The aftershocks of the coronavirus pandemic continue to roil the U.S. economy, and Signet Jewelers shared some surprising news this week: The company is selling fewer engagement rings this year because, it says, singles stuck at home during the lockdown didn’t get their wishes fulfilled. – be engaged in 2020.

“As we predicted, there were fewer engagements in the quarter as a result of the disruption of dating by Covid three years ago,” Virginia C. Drosos, chief executive of Signet, which owns Kay Jewelers and Zales, told investors on Thursday. Shares in Signet, the largest jewelry retailer in the United States, fell after the company cut its sales and profit forecasts for the rest of the year.

In a way, the engagement ring has become a sparkling microcosm of the American economy. The bridal jewelry business is plagued by the lingering effects of the pandemic, rapid inflation that is squeezing consumers and a growing sense of nervousness among shoppers.

Some of the volatility is purely due to the pandemic. Weddings were canceled in droves during the 2020 lockdown, but have bounced back starting in late 2021 and through 2022 and were expected to level off in subsequent years as more typical patterns return. Wedding-related activity appears to be showing some early signs of slowing in 2023, but it’s unclear whether this is the result of a dry dating period in 2020, according to Signet, or simply a return to a long-term shift toward later and fewer weddings.

what is clear Wedding trends are also tied to broader and potentially longer-term economic forces. Signet may be selling less because fewer people are getting down on one knee, but also because ring buyers are becoming more cautious and spending less in a time of rapid inflation and growth uncertainty about the direction of the economy. Both the volume and value of jewelry sold by Signet fell last quarter.

Ms. Drosos said the company “expected the low double-digit decline in orders we saw this quarter,” but that there were other factors at play. “Recent consumer confidence, lower tax refunds, economic concerns triggered by regional bank failures and continued inflation have led to a weaker spending trend across the jewelery industry,” she added.

Consumers are facing big challenges this year. Prices have risen by about 15 percent cumulatively over the past three years, as measured by the personal consumption expenditure index. Inflation has slowed in recent months, but many workers are finding their wages falling.

The Federal Reserve raises interest rates to try to cool the economy and combat stubborn price increases. In addition to making it more expensive for consumers to buy on credit or take out loans, rate movements have increased the chance that the economy could slip into recession.

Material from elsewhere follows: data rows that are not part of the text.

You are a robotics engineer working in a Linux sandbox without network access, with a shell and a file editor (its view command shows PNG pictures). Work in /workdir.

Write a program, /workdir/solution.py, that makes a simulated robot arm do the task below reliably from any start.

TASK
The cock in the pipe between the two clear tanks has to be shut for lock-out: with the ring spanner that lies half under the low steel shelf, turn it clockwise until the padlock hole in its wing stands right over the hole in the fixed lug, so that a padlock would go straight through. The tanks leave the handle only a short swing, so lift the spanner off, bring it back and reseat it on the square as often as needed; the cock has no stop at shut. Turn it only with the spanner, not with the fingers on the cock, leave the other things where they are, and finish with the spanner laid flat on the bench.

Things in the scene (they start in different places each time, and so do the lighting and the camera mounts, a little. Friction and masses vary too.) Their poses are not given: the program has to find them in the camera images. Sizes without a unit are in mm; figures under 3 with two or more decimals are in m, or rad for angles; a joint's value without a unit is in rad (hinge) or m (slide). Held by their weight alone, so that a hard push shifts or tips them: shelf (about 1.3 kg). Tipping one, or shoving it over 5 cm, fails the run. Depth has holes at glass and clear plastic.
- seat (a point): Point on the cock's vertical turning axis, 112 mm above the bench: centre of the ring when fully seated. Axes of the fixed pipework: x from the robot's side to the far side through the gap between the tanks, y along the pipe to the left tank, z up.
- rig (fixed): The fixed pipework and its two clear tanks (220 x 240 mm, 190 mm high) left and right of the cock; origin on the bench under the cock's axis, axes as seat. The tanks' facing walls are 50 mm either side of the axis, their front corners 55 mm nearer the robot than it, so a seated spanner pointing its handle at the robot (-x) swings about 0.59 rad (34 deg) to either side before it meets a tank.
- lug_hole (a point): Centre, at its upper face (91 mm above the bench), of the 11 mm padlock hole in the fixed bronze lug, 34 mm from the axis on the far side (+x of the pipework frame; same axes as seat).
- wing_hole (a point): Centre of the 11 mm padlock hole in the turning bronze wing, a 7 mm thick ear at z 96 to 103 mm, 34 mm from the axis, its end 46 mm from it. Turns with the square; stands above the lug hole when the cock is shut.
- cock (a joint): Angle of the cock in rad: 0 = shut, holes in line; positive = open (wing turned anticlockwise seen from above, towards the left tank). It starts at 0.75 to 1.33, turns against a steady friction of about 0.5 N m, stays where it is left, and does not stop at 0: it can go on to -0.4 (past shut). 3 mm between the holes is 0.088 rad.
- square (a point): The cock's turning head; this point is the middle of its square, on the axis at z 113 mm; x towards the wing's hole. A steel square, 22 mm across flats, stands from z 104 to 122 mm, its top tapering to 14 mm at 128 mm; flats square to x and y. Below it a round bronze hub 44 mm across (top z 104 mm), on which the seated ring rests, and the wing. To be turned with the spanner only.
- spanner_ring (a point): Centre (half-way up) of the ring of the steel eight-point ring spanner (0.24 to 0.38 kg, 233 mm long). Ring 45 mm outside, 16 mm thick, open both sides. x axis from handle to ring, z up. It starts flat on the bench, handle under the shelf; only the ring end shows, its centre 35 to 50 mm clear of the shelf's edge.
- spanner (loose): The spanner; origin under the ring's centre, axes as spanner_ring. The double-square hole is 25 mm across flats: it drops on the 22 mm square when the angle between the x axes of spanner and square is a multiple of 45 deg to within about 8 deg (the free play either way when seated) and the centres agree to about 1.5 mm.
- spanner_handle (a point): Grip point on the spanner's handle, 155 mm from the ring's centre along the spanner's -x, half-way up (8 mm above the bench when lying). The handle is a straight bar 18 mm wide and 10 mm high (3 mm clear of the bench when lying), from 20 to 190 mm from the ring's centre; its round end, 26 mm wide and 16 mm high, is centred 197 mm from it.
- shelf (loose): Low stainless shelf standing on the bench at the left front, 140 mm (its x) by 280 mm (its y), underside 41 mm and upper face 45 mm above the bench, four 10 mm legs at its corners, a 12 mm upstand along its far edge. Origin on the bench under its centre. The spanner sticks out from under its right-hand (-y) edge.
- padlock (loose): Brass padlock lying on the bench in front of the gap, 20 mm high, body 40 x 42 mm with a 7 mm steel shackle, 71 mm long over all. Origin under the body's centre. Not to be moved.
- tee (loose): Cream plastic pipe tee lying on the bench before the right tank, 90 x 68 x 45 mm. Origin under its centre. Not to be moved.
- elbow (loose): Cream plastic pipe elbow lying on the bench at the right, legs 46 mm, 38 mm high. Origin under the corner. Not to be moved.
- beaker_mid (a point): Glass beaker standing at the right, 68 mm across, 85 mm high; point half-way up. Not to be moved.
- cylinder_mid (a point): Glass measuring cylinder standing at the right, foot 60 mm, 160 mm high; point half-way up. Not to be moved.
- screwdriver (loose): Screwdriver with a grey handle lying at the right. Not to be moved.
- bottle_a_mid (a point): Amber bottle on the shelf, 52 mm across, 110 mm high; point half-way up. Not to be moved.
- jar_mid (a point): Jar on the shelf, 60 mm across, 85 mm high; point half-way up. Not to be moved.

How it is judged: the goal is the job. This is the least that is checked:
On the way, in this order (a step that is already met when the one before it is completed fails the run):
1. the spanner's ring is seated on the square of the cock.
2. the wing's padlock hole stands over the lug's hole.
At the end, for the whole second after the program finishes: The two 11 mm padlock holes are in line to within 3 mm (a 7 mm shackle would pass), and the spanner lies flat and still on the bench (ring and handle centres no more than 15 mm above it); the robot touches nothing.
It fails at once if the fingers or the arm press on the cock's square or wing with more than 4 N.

As many households watch their savings dwindle and worry about job security, they may be less willing to splurge on big things like fancy diamond rings and custom wedding dresses.

David’s bridewedding dress retailer, indicated in a bankruptcy filing this year that some brides are becoming more budget-conscious.

“More and more brides are opting for less traditional wedding attire, including modest wedding dresses,” said CEO James Marcum. submission to court.

Like most of the economy, the wedding industry is showing signs of a split, as higher-income earners find they can tap into their savings and spend, and lower-income families spend more of their earnings on necessities like food. they begin to crack under the weight of inflation.

The announcement was made by LVMH, the luxury retail group that owns jewelers including Tiffany continued growth in early 2023, including solid jewelry sales.

“Everyone expected 2023 to be a terrible year for luxury in the US,” Jean-Jacques Guiony, LVMH’s chief financial officer, told investors in April, explaining that a collapse had not occurred. “It’s normalizing, but it’s not bad either.”

But at more mainstream brands like Kay and Zales, customers may start pulling away.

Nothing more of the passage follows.